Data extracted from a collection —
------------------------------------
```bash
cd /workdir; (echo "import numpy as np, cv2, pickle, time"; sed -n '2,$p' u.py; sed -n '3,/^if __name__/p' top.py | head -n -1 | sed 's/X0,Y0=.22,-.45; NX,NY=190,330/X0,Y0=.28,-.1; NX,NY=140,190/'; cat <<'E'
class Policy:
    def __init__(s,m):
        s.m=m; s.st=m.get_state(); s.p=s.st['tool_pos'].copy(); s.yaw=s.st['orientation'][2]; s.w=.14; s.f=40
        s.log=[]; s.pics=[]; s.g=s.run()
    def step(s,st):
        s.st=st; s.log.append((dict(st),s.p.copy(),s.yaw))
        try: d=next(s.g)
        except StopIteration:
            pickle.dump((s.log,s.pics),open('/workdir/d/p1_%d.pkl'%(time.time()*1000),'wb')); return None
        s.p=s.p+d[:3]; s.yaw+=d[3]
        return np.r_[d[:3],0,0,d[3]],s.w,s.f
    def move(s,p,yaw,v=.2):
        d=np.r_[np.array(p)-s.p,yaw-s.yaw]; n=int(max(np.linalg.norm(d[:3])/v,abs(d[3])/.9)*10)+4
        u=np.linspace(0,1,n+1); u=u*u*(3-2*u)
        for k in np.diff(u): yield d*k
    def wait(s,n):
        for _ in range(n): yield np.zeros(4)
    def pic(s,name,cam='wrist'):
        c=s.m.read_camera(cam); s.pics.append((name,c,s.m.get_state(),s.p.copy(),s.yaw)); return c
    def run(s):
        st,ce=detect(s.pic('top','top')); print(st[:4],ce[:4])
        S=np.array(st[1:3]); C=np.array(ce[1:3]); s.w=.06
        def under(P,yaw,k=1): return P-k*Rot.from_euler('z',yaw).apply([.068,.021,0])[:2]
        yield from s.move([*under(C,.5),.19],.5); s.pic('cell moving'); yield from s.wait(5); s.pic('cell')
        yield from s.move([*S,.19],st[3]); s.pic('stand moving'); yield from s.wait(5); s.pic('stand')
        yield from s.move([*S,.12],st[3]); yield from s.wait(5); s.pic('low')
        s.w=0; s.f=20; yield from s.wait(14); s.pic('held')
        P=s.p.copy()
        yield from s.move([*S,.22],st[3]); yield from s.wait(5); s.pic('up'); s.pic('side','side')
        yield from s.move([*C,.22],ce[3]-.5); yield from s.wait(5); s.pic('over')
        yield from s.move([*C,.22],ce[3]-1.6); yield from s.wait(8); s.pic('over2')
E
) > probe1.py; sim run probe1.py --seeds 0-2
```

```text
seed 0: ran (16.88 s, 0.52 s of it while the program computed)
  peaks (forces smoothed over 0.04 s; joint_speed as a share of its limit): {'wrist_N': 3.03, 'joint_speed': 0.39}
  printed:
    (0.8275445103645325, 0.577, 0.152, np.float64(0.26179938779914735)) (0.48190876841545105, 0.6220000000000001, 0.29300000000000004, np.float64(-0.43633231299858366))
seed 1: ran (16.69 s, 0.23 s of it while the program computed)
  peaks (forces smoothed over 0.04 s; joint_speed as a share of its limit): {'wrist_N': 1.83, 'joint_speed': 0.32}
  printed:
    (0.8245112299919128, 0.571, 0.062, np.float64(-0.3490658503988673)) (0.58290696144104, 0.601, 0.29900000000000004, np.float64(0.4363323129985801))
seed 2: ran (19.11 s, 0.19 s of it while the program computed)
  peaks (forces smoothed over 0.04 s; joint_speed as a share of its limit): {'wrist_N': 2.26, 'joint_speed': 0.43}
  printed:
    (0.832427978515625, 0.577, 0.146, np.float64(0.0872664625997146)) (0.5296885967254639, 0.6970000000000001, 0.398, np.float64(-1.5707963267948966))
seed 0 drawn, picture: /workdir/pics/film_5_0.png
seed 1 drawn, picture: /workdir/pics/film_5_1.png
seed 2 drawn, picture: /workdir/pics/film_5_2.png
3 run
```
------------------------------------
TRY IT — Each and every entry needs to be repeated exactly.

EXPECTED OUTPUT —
```bash
cd /workdir; (echo "import numpy as np, cv2, pickle, time"; sed -n '2,$p' u.py; sed -n '3,/^if __name__/p' top.py | head -n -1 | sed 's/X0,Y0=.22,-.45; NX,NY=190,330/X0,Y0=.28,-.1; NX,NY=140,190/'; cat <<'E'
class Policy:
    def __init__(s,m):
        s.m=m; s.st=m.get_state(); s.p=s.st['tool_pos'].copy(); s.yaw=s.st['orientation'][2]; s.w=.14; s.f=40
        s.log=[]; s.pics=[]; s.g=s.run()
    def step(s,st):
        s.st=st; s.log.append((dict(st),s.p.copy(),s.yaw))
        try: d=next(s.g)
        except StopIteration:
            pickle.dump((s.log,s.pics),open('/workdir/d/p1_%d.pkl'%(time.time()*1000),'wb')); return None
        s.p=s.p+d[:3]; s.yaw+=d[3]
        return np.r_[d[:3],0,0,d[3]],s.w,s.f
    def move(s,p,yaw,v=.2):
        d=np.r_[np.array(p)-s.p,yaw-s.yaw]; n=int(max(np.linalg.norm(d[:3])/v,abs(d[3])/.9)*10)+4
        u=np.linspace(0,1,n+1); u=u*u*(3-2*u)
        for k in np.diff(u): yield d*k
    def wait(s,n):
        for _ in range(n): yield np.zeros(4)
    def pic(s,name,cam='wrist'):
        c=s.m.read_camera(cam); s.pics.append((name,c,s.m.get_state(),s.p.copy(),s.yaw)); return c
    def run(s):
        st,ce=detect(s.pic('top','top')); print(st[:4],ce[:4])
        S=np.array(st[1:3]); C=np.array(ce[1:3]); s.w=.06
        def under(P,yaw,k=1): return P-k*Rot.from_euler('z',yaw).apply([.068,.021,0])[:2]
        yield from s.move([*under(C,.5),.19],.5); s.pic('cell moving'); yield from s.wait(5); s.pic('cell')
        yield from s.move([*S,.19],st[3]); s.pic('stand moving'); yield from s.wait(5); s.pic('stand')
        yield from s.move([*S,.12],st[3]); yield from s.wait(5); s.pic('low')
        s.w=0; s.f=20; yield from s.wait(14); s.pic('held')
        P=s.p.copy()
        yield from s.move([*S,.22],st[3]); yield from s.wait(5); s.pic('up'); s.pic('side','side')
        yield from s.move([*C,.22],ce[3]-.5); yield from s.wait(5); s.pic('over')
        yield from s.move([*C,.22],ce[3]-1.6); yield from s.wait(8); s.pic('over2')
E
) > probe1.py; sim run probe1.py --seeds 0-2
```

```text
seed 0: ran (16.88 s, 0.52 s of it while the program computed)
  peaks (forces smoothed over 0.04 s; joint_speed as a share of its limit): {'wrist_N': 3.03, 'joint_speed': 0.39}
  printed:
    (0.8275445103645325, 0.577, 0.152, np.float64(0.26179938779914735)) (0.48190876841545105, 0.6220000000000001, 0.29300000000000004, np.float64(-0.43633231299858366))
seed 1: ran (16.69 s, 0.23 s of it while the program computed)
  peaks (forces smoothed over 0.04 s; joint_speed as a share of its limit): {'wrist_N': 1.83, 'joint_speed': 0.32}
  printed:
    (0.8245112299919128, 0.571, 0.062, np.float64(-0.3490658503988673)) (0.58290696144104, 0.601, 0.29900000000000004, np.float64(0.4363323129985801))
seed 2: ran (19.11 s, 0.19 s of it while the program computed)
  peaks (forces smoothed over 0.04 s; joint_speed as a share of its limit): {'wrist_N': 2.26, 'joint_speed': 0.43}
  printed:
    (0.832427978515625, 0.577, 0.146, np.float64(0.0872664625997146)) (0.5296885967254639, 0.6970000000000001, 0.398, np.float64(-1.5707963267948966))
seed 0 drawn, picture: /workdir/pics/film_5_0.png
seed 1 drawn, picture: /workdir/pics/film_5_1.png
seed 2 drawn, picture: /workdir/pics/film_5_2.png
3 run
```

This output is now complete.